Curr Clim Change Rep ; 4(4): 383-395, 2018.
Artigo em Inglês | MEDLINE | ID: mdl-30931245

RESUMO

PURPOSE OF REVIEW: Dynamic manifestations of climate change, i.e. those related to circulation, are less well understood than are thermodynamic, or temperature-related aspects. However, this knowledge gap is narrowing. We review recent progress in understanding the causes of observed changes in polar tropospheric and stratospheric circulation, and in interpreting climate model projections of their future changes. RECENT FINDINGS: Trends in the annular modes reflect the influences of multiple drivers.
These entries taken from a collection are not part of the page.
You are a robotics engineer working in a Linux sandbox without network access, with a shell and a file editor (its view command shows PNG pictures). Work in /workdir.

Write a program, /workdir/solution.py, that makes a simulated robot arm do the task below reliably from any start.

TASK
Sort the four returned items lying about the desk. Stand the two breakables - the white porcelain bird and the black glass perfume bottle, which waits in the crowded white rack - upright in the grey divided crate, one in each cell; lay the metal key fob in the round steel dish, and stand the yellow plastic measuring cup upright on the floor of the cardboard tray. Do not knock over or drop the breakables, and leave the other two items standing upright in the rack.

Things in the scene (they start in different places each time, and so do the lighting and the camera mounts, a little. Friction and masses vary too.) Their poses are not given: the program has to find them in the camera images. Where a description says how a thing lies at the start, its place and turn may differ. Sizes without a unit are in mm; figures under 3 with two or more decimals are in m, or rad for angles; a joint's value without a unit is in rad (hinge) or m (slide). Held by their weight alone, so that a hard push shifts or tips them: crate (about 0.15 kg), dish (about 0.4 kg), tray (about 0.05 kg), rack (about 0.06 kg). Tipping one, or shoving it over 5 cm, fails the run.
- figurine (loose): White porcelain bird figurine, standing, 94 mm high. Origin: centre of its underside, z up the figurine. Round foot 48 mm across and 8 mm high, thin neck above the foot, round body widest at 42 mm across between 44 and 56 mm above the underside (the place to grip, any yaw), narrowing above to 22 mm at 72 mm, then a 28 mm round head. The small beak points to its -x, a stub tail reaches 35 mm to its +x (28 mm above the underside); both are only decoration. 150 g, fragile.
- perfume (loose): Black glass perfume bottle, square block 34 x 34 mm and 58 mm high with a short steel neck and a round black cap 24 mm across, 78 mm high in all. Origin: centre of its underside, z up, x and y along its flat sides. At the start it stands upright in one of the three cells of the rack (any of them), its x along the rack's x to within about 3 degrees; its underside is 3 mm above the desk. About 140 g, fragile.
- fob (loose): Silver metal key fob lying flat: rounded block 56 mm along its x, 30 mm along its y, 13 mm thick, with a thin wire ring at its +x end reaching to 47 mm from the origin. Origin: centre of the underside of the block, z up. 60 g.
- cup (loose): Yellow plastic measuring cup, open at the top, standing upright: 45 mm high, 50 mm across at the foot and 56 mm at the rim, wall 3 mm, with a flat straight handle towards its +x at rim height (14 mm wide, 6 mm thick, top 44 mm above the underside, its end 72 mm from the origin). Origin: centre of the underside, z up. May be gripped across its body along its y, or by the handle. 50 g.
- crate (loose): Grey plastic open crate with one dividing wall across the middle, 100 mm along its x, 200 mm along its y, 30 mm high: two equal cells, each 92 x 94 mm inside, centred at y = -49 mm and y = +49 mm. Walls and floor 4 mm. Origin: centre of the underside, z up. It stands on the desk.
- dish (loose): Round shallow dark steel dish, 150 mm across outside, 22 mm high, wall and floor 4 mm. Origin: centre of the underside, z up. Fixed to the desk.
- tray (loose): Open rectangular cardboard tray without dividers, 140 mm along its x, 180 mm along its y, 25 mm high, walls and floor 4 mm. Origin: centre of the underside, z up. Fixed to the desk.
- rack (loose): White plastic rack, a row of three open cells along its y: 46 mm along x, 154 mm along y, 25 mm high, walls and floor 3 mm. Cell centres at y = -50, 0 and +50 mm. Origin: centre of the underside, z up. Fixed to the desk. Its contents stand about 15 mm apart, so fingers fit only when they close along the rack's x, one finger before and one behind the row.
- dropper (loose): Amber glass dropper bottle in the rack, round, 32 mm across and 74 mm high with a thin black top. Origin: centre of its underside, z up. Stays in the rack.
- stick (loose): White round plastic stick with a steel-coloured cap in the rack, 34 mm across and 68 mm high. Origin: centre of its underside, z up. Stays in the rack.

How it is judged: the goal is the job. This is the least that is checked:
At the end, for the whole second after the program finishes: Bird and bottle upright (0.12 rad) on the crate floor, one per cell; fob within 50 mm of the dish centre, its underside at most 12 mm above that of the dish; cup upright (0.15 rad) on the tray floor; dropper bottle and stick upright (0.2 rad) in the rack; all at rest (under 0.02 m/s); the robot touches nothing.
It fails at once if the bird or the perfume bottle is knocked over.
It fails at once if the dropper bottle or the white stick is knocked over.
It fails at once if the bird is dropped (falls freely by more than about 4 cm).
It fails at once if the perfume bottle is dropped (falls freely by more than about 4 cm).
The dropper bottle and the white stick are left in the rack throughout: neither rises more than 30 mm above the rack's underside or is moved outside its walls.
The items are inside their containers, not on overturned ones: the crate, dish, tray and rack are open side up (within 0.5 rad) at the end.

In the Northern Hemisphere, there appears to be a "tug-of-war" between the opposing effects of Arctic near-surface warming and tropical upper tropospheric warming, two predominant features of the atmospheric response to increasing greenhouse gases. Future trends in the Southern Hemisphere largely depend on the competing effects of stratospheric ozone recovery and increasing greenhouse gases. SUMMARY: Human influence on the Antarctic circulation is detectable in the strengthening of the stratospheric polar vortex and the poleward shift of the tropospheric westerly winds. Observed Arctic circulation changes cannot be confidently separated from internal atmospheric variability.

2.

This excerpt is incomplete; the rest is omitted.